On October 4, 2018, the bank announced that Kochhar was officially stepping down as CEO. There was high drama preceding the move. Around 11 AM the same day, Chaturvedi placed a call to Kochhar asking her to submit her resignation by 3 PM that same day. Unlike Sharma who had known Kochhar since the time he joined the board in 2004, Chaturvedi didn't have a longstanding relationship with Kochhar. He could, therefore, handle the issue dispassionately, without letting emotion cloud his judgement. Plus, he had a formidable reputation as a tough bureaucrat, having taken on Reliance in the KG gas controversy when he was the petroleum secretary. Instead of following the prescribed format suggested by Chaturvedi, Kochhar sent an elaborate five-page letter listing out all her achievements in great detail. Chaturvedi then read her the riot act: if she didn't send her resignation within the prescribed time, he had a press release ready announcing her termination. With just 15 minutes to go for her deadline, her letter of resignation finally arrived. And it marked the end of Kochhar’s high-flying 34-year-long career at the bank.
It obviously didn't end there. Shortly after the Srikrishna enquiry was announced, the bank wrote to Cyril Amarchand Mangaldas that the law firm would have to engage with him to carry forward the investigation. That’s when the penny dropped. Managing partner Cyril Shroff is said to have written back explaining that their scope at that time had been narrowly defined. And that in the new scheme of things, their report was no longer valid and hence they would withdraw it.
Finally, in January this year, the bank wrote to SEBI, requesting it to “decouple” the bank from Kochhar’s case and treat the hearings separately. That was the first indication of the impending storm. And this was something that analysts had been demanding for a while now. Their point was simple: If there were serious allegations against her, why should the bank defend her? Let her wage her own battle, they insisted.
With the Srikrishna enquiry committee report done and dusted, ICICI Bank officials have claimed that they are now treating the matter as closed. CEO Sandeep Bakhshi is said to have described the entire saga internally as a “distraction” for the bank. However, Kochhar has hired Somasekhar Sundaresan to defend her against the charges and the clawback of her bonuses.

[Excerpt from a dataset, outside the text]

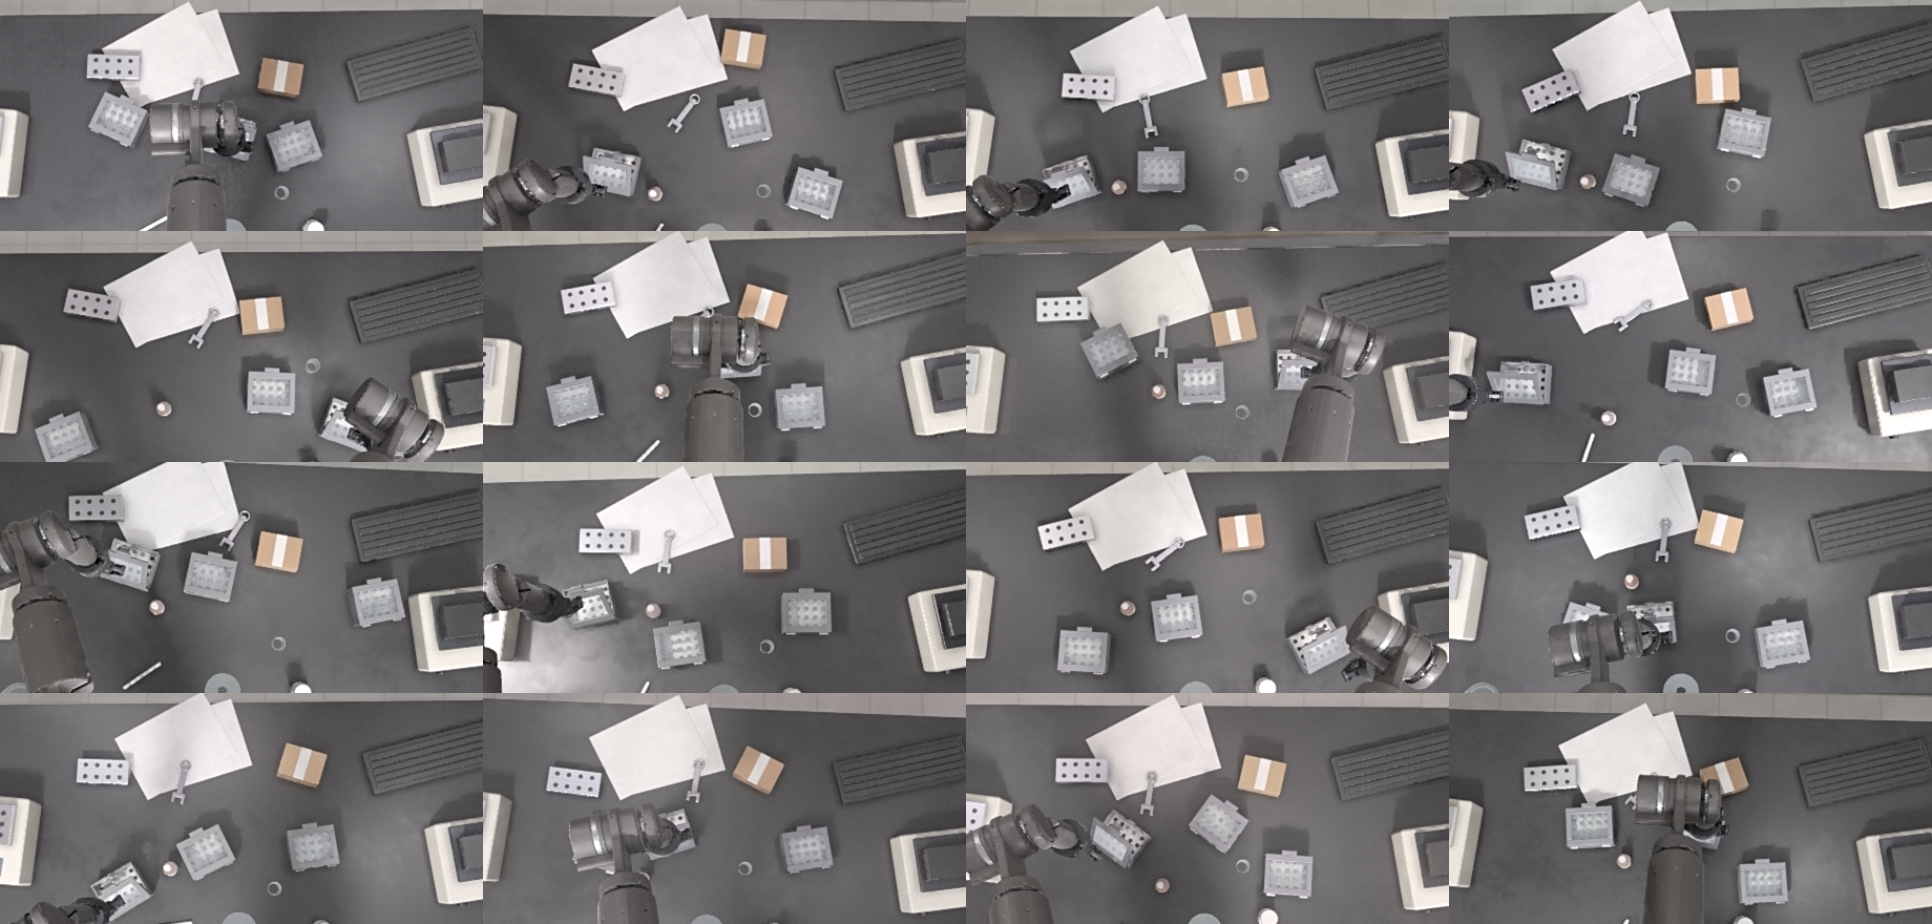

Late on Friday evening, The Economic Times reported that the Enforcement Directorate had registered a case against Chanda Kochhar for allegedly making personal gains through the loans sanctioned by ICICI Bank to Videocon in 2012.
Over the next few months, the SEBI, CBI, Income Tax and ED investigations will assume centre stage. And that will decide whether the markets regulator and the country’s premier investigating agencies have both the will and the capacity to critically examine the complex set of charges that have turned this corporate governance case into one of India Inc’s most controversial sagas ever.